Can I interest you in a car that has a built-in dishwasher? It’s just like a regular car, but unwieldy to drive, and more expensive to purchase and maintain. Because of the machine-vehicle’s larger size and increased weight, it gets poor gas mileage. The part-car, part-dishwasher has labor intensive upkeep; each time you park the vehicle, you’re required to add soap, as well as drain any waste water. All this is in addition to the usual responsibilities of filling up for gas, changing the oil, and rotating the tires. It’s expensive; you’ll be paying bills from both the auto mechanic and the appliance technician.
It is undeniable; the automobile-dishwasher has huge downsides:
- high sticker price
- high maintenance costs
- poor performance
But, just think of the upside: you can do your dishes while driving your car!
If you’re not sold on this inane invention, don’t worry; that’s a perfectly normal reaction. Given all the downsides of owning a car-dishwasher hybrid, it makes more sense not to own this ridiculous machine. Keep your car and your dishwasher separate. This will:
- lower your cost of ownership
- enable each machine to do its own job most efficiently
Whole Life Insurance (Permanent Life Insurance) is Akin to Owning a Car That Doubles as a Dishwasher
You may not have heard the term “permanent life insurance” before. However, you’ve likely heard the names of the various types of permanent life insurance:
- Whole Life Insurance (AKA Ordinary Life Insurance)
- Universal Life Insurance (AKA Adjustable Life Insurance)
- Variable Life Insurance
- Variable Universal Life Insurance
- Indexed Universal Life Insurance
You can infer from the opening analogy that owning a whole life insurance policy (or any variation of a permanent life insurance policy) is akin to owning a car that doubles as a dishwasher, because of:
- high cost, and
- poor performance
The High Cost of Permanent Life Insurance Premiums: Whole Life Insurance vs. Term Life Insurance
Any whole life insurance, variable life insurance, or universal life insurance policy is far and away substantially more expensive than a plain vanilla term life policy. While whole life insurance, etc., can be used to care for dependents and/or manage liabilities in your absence, it is not the most cost effective option; each dollar paid into a whole life insurance policy gets you less life insurance coverage relative to term life insurance.
Of course, comparing term life insurance and whole life insurance (or variable life insurance, universal life insurance, etc.) is unfair. (Whole life insurance and its cousins offer a cash value component while term life insurance does not.) However, if pure life insurance is all you need, it does not make sense to pay the outsized premiums of whole life insurance policy (or variable life insurance policy, universal life insurance policy, etc).
Why You Should Not Choose a Whole Life Insurance Policy for Life Insurance
With term life insurance, if you die, the policy pays your beneficiaries.
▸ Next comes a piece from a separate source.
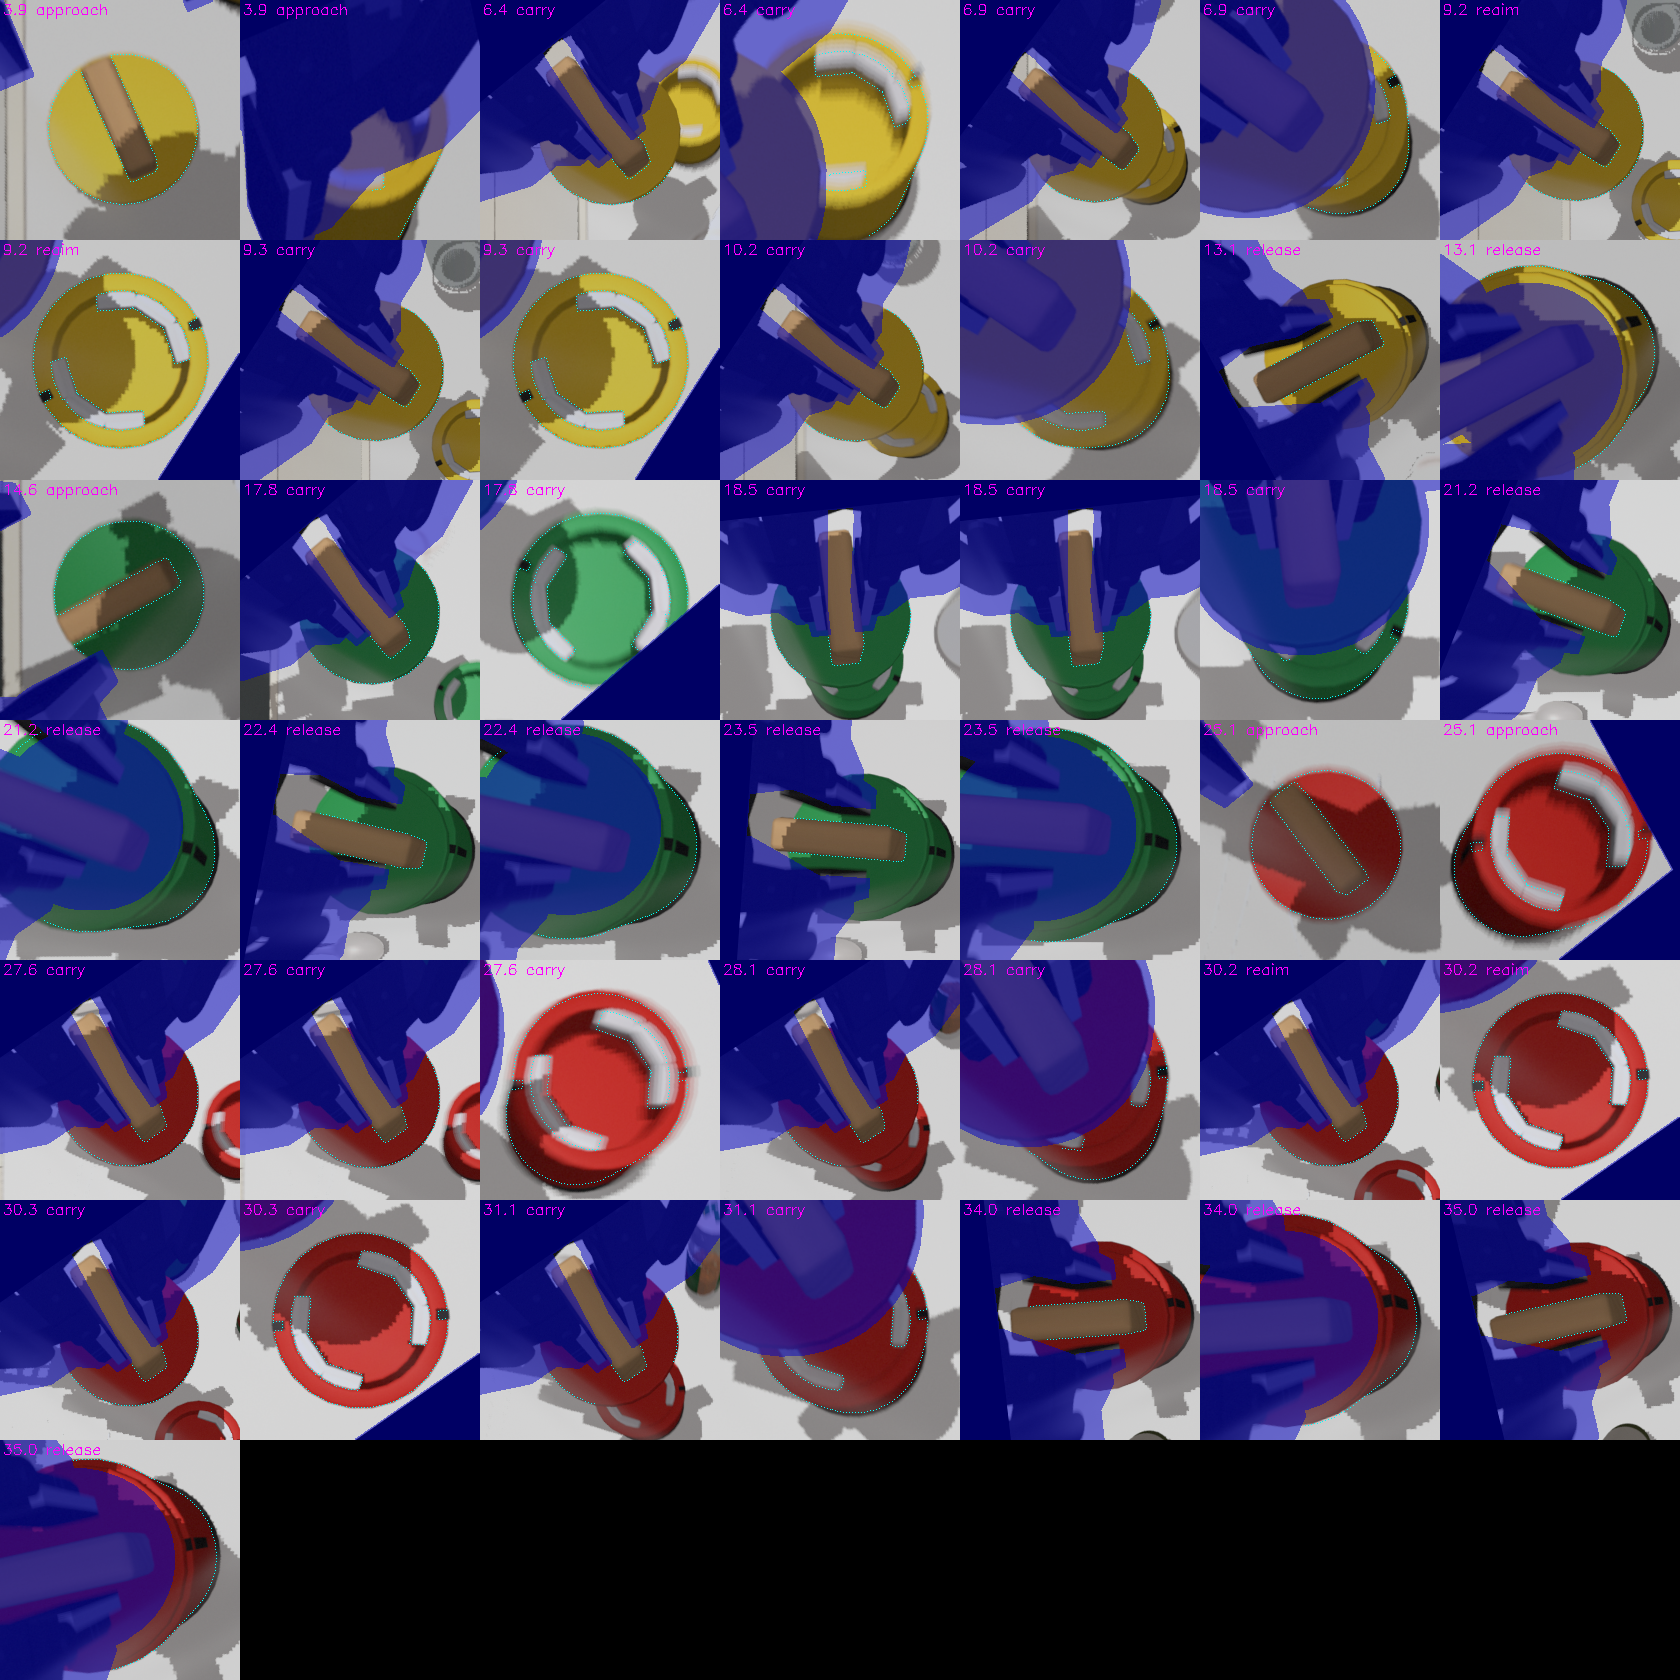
That’s all there is to it. And frankly, that’s all you need life insurance for. Unlike an whole life insurance policy (or indexed universal life insurance policy, etc.), term life insurance provides coverage at an extremely reasonable price: just a few hundred dollars can purchase over a million dollars in coverage for an entire year.
At the other end of the spectrum is permanent life insurance. Whole life insurance, variable life insurance, universal life insurance and their variations often end up being a better deal for the insurance company (and the insurance agent) than for the policy holders.
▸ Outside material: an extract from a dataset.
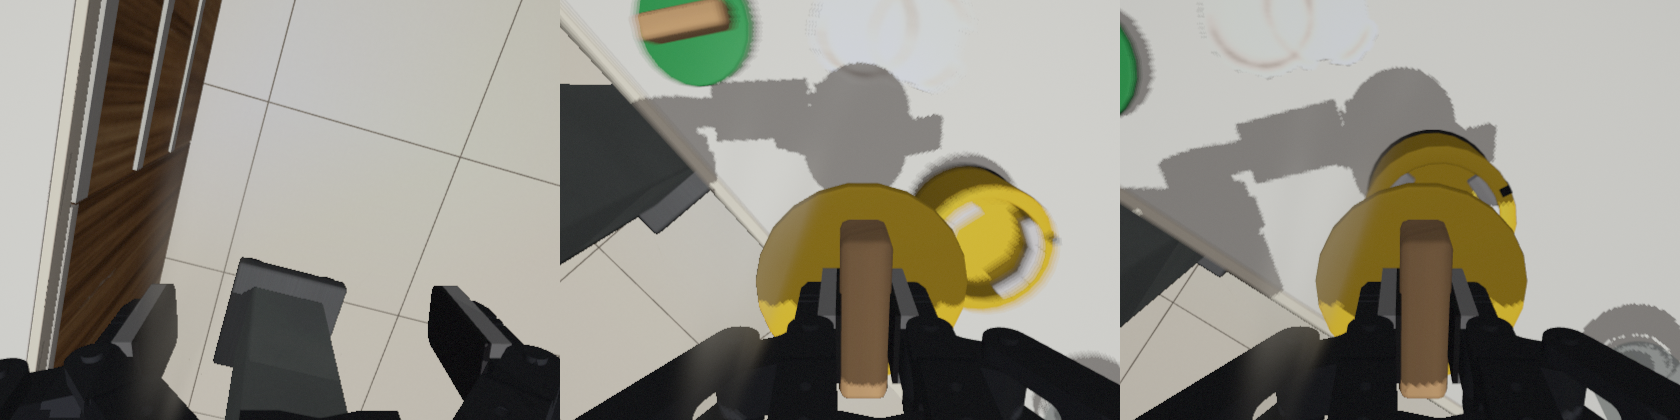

While the above comment may ruffle some feathers (of insurance salesmen), is it our professional opinion (as fee-only financial planners held to a fiduciary standard) that whole life insurance and its variations are rarely appropriate.
In fact, we work to get our clients out of their whole life insurance, variable life insurance, and universal life insurance policies
Life Insurance in Financial Planning with a Fee-Only Financial Planner
When we create financial planning models for our clients, we calculate a life insurance needs analysis. Or said in plain English, we run some numbers to figure out how much life insurance a client needs. Usually, clients need a lot of coverage. Fortunately, this is easily accomplished by purchasing a term-life insurance policy. Were a whole life insurance policy (or indexed universal life policy, etc.) used instead, the price tag of the policy would be prohibitive.
Rarely in financial planning do we reach the conclusion that a client should buy an expensive whole life insurance, universal life insurance, or an indexed life insurance policy. Permanent life insurance usually cannot not add value. (In rare circumstances, a permanent life policy can be appropriate – but mostly for extremely high net worth clients with particular estate planning and tax planning considerations.)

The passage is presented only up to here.